Tuesday, September 7, 2010

M Rajaque Rahman, Arunachal Pradesh, India

Masters Degree in Communications
Art of Living instructor, Former Journalist

I was born in a devout but liberal Muslim family in Imphal, the capital city of the North Eastern Indian state of Manipur in 1971. I had my initial education in Imphal and in the year 1992 I graduated in journalism from Bangalore University. Two years later, I obtained a Master of Science Degree in Communications from the same university. In the same year, I joined The Economic Times, India’s Number One business newspaper as a trainee journalist and rose to handle the entire Editorial Desk of its southern editions by the time I left it to take a assignment abroad in 2002. In the year 2005, I ended my very rewarding and fulfilling career in journalism to respond to the calling of my life and to get involved full time with the Art of Living.

The headache that turned my life around

The dotcom boom lured me out of a very rewarding and fulfilling stint at a top media house. When the bubble went bust, I was hunting for my second job within a year. And when 9/11 happened, along with the twin tower, my dreams of being part of the team that was to launch a top US magazine in India also came crashing down.
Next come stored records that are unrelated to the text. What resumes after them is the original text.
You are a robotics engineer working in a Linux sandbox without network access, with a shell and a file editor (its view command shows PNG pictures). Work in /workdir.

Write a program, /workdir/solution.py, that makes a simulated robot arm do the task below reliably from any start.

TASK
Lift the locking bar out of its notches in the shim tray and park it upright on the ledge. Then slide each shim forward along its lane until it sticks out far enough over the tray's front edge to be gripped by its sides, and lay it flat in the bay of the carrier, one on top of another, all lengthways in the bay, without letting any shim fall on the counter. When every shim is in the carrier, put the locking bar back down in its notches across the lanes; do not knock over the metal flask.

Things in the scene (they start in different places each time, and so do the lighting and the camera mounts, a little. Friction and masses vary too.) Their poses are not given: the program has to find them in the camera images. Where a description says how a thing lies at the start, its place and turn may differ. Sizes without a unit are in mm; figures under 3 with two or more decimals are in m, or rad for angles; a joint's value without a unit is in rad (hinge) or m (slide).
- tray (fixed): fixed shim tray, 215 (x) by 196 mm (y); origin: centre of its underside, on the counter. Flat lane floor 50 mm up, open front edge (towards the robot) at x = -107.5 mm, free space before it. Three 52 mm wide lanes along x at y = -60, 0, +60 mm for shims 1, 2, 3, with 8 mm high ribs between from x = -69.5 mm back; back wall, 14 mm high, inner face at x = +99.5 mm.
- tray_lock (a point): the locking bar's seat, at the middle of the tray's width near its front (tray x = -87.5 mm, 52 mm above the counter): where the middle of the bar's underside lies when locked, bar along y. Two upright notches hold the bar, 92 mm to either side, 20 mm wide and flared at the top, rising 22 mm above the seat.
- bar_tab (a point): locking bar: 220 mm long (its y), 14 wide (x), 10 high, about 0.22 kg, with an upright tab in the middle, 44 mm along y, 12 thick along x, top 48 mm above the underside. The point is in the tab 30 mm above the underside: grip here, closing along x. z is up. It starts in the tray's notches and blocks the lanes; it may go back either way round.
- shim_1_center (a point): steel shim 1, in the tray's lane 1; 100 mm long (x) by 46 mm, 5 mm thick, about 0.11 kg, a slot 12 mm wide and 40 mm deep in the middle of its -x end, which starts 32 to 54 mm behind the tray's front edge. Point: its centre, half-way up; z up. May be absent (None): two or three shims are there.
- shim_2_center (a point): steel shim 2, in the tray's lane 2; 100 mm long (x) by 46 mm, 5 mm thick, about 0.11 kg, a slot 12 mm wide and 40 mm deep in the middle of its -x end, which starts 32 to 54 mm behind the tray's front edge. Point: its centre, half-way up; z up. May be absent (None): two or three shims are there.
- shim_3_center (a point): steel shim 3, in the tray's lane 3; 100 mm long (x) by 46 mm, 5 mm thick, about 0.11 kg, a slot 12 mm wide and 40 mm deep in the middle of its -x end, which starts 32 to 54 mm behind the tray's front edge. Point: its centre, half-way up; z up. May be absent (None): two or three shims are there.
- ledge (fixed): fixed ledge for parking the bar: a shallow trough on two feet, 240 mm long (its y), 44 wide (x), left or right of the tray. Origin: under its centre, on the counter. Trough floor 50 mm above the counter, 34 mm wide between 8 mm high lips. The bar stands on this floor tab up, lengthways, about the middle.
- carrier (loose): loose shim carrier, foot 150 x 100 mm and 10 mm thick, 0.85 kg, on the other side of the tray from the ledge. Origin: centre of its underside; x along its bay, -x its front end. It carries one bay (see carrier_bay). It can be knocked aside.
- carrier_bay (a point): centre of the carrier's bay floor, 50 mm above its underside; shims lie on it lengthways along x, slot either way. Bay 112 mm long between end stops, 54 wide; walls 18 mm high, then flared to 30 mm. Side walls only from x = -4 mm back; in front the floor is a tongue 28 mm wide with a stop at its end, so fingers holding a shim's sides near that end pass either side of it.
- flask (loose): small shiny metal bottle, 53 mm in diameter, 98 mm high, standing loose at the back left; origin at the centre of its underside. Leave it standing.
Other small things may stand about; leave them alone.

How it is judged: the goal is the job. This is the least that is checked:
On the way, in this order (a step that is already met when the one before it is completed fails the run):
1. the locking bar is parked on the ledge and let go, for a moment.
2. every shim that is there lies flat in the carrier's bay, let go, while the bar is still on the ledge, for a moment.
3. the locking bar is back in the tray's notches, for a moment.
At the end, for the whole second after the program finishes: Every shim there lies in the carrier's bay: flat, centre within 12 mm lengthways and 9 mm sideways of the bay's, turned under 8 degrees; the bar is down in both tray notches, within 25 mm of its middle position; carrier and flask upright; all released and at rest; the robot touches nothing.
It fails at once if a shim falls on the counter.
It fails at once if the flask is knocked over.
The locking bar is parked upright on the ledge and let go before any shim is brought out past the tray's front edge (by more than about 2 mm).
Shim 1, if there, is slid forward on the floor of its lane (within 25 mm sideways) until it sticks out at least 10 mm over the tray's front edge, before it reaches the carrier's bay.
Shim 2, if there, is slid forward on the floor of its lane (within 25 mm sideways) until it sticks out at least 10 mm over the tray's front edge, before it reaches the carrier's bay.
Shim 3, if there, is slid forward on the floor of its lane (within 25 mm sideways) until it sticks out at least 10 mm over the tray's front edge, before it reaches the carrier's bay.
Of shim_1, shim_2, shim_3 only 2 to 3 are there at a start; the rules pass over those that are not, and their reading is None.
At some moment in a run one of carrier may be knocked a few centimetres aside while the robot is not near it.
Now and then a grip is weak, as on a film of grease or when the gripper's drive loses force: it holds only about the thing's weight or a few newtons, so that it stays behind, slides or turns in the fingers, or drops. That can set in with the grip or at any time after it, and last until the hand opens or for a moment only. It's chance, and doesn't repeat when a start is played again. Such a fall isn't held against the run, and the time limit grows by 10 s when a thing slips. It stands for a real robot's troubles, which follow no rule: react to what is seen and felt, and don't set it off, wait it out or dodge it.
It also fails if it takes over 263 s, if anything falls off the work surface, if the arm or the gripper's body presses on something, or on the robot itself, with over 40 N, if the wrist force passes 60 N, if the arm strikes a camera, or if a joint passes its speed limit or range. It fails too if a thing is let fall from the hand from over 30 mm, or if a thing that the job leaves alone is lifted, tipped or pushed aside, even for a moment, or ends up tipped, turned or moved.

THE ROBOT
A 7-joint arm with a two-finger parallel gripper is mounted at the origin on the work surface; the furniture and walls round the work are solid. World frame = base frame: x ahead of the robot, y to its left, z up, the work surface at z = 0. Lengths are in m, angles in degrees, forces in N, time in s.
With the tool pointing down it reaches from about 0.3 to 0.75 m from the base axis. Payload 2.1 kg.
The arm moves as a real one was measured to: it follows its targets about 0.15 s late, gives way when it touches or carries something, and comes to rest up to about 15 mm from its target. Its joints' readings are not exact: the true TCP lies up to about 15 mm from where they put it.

The joblessness, however, did not give me too much of a headache, but my migraine did. Instead of doing the rounds of prospective employers, I was visiting doctor after doctor to find a cure for my migraine which was almost becoming chronic. After uncountable number of tests and strips of medicines, I was still struggling to learn to live with my migraine. More than the lure of the lucre, it was the traumatic attacks that made me end my seven-year marriage with my maiden job.

Little did I know that the art of living with migraine would be taught at the Art of Living workshop. One of the doctors threw his arms up, suggesting that I give Sudarshan Kriya of His Holiness Sri Sri Ravi Shankar a try. My immediate reaction was, how could I learn a technique cognized by a white robed, long haired Hindu guru. My orthodox and ignorant upbringing convinced me that it would be nothing sort of blasphemy to learn such yogic techniques. All attempts by my friends to reason me out failed and I preferred to live with my migraine than commit ‘blasphemy’ until I couldn't take the headache anymore.

After eight months of dithering and fighting my migraine, I decided to heed the advice the doctor, reasoning out myself that my religion permits me to do even ‘un-Islamic things’ if they were meant to sustain my life. I enrolled for the course in Bangalore. It was a case of love-at-first-sight. I found the workshop revolutionary in its content and approach. And by the end of the six-day workshop, I was already married to it even as I kept waiting for the ‘un-Islamic things’ to come! To cut a long story short, there was nothing in the workshop that conflicted with the tenets of my religion. Instead I learnt skills that could help me go deeper in my faith.

I wanted to bring this knowledge to more people

The concepts like accepting people and situations as they are or not seeing intention behind other people’s mistake are also the essence of the many hadiths (sayings of the prophet) the neighborhood moulvi taught when I was a kid. More importantly, they no more remained mere concepts; the workshop imparted techniques to integrate them into my daily life.

After a few advanced courses, I was convinced that this is what I was looking for in life. I wanted to become an instructor and take this knowledge to more people, particularly to those who are mired in ignorance and misconceptions and deprived of the immense benefit the Art of Living offer.

When my boss at a business magazine in the Gulf refused to give me leave to attend the training to become an Art of Living instructor, I decided to give up the job and get involved full time with the Art of Living. This spontaneous move ruffled too many feathers back home. My mother and my siblings, all educated and liberal, could not comprehend the calling of my life. They simply presumed I was renouncing the world, and my faith, to spend the rest of my life with a Hindu guru. They even feared that I might be terminally ill and was not telling them the truth.

All explanations and reasoning fell on deaf ears. It was difficult to go against my own family, but I did not lose heart, as I knew that they would come around. Charity and service run deep in the family and I knew they would not stand in the way once they cared to understand what I was up to.

Slowly and gradually, they started to notice the depth that the Art of Living was adding to my life and they soften up. And when they heard the stories of transformation and solace people experienced after learning the Art of Living from me during my recent trip to a few Muslim villages in Assam, they shed their prejudice. Suddenly, the truth that true art of living transcends the man-made barriers of caste, creed, nationality and religion dawn on them and they started taking pride in what I am doing.

Oh, I forgot to mention about my migraine. No wonder! It’s has been nine years since my last migraine attack and my first Sudarshan Kriya!